Join us as we uncover the inspiration behind art across the state.
Aired: 05/11/23
Problems Playing Video? | Closed Captioning
[piano intro] [upbeat music] - [Narrator] They say art is in the eye of the beholder and we have so much for you to see.
[upbeat music continues] We explore inspiring and groundbreaking art across the state.
Join us as we uncover the stories behind beautiful works and meet the artists who inspire us every day.
It's all on "My Home".
[nostalgic bluegrass music] - All across the state, we're uncovering the unique stories that make North Carolina my home.
♪ Come home ♪ ♪ Come home ♪ [nostalgic bluegrass music fades] [upbeat music] You think about, you know, when people see your pieces, obviously they think that you're a glass god in some ways.

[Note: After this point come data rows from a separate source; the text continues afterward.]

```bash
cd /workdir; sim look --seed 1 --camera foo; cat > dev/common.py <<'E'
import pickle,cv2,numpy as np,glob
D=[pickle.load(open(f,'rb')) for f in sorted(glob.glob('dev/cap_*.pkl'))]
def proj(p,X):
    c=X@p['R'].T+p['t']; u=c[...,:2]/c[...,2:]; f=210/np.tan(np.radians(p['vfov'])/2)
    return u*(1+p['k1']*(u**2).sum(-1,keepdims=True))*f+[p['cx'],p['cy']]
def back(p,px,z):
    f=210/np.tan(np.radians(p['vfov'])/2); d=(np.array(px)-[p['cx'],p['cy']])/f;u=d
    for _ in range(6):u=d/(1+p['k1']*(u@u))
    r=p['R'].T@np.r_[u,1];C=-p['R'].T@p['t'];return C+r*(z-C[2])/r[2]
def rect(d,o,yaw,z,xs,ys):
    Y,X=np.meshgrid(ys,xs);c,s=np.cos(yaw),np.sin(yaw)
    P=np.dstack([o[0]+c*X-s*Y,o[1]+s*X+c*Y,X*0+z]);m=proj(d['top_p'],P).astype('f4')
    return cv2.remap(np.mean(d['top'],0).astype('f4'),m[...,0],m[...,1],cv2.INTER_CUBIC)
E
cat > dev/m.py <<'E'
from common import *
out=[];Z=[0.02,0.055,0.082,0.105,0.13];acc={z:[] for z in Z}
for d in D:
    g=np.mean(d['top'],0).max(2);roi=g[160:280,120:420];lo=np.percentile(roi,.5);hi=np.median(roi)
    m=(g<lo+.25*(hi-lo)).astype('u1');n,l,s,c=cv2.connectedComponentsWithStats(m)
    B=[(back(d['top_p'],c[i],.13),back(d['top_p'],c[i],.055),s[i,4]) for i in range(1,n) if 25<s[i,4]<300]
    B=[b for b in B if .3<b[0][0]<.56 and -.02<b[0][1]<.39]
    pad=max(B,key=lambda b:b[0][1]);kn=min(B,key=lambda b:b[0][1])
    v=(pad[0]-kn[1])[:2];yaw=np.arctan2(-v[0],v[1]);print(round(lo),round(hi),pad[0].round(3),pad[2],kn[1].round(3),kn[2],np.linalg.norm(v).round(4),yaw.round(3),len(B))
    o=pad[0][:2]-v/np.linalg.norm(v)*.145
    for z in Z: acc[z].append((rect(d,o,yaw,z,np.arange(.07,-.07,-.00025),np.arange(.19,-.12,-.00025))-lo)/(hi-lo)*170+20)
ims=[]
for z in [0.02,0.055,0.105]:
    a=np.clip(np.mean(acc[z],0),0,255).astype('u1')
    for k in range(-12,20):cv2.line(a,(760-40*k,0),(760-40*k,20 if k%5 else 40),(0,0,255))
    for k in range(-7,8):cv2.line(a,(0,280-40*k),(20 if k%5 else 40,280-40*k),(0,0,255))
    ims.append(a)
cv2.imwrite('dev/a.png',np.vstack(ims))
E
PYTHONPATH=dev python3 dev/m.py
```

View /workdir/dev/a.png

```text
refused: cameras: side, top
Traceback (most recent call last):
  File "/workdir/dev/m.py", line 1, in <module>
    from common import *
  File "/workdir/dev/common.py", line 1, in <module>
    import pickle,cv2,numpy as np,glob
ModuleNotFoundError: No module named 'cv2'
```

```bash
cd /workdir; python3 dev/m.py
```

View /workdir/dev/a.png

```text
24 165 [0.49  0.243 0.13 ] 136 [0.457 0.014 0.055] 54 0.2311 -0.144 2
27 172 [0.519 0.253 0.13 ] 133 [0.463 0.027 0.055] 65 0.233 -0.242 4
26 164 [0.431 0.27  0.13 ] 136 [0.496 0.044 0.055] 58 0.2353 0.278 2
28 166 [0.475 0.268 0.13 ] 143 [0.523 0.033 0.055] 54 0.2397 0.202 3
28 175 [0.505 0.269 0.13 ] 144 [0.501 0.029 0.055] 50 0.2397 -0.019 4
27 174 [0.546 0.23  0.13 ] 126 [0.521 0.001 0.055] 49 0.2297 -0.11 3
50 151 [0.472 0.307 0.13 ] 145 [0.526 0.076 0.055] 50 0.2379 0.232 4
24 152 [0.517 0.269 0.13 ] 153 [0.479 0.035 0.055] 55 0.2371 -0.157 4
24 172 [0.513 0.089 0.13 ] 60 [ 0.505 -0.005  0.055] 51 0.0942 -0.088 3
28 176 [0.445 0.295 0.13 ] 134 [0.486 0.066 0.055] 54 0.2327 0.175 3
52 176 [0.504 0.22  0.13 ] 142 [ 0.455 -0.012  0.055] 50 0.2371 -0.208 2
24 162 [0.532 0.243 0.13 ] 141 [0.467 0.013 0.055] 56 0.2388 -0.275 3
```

They see it and they're just like, this is amazing.
- I consider what I do to be totally different.
I take a lot of pride in that and when people like it, that's icing on the cake for me.
I don't consider myself to be a glass god by any stretch of the imagination.
But, you know, if my work gives people joy, then I'm happy.
[upbeat music] My name's Ronnie Hughes and my home is here in Laurel Springs, North Carolina.
[torch blowing] [upbeat music continues] Me getting into art was really a surprise to me.
I really didn't feel like I had an artistic bone in my body until I found glass.
[warm instrumental music] And this is my wife, Chris.
Chris is more than my right hand.
She's absolutely essential for what I do.
Chris winds up doing probably everything but the glass.
[warm instrumental music continues] - And so what are you thinking about making today?
- What I'm thinking about working on is the blossom for Jack in the pulpit.
Oh, it's one of my favorite, it's one of my sentimental favorite flowers to work on.
[warm instrumental music continues] Glass and wildflowers just are such a natural match for each other.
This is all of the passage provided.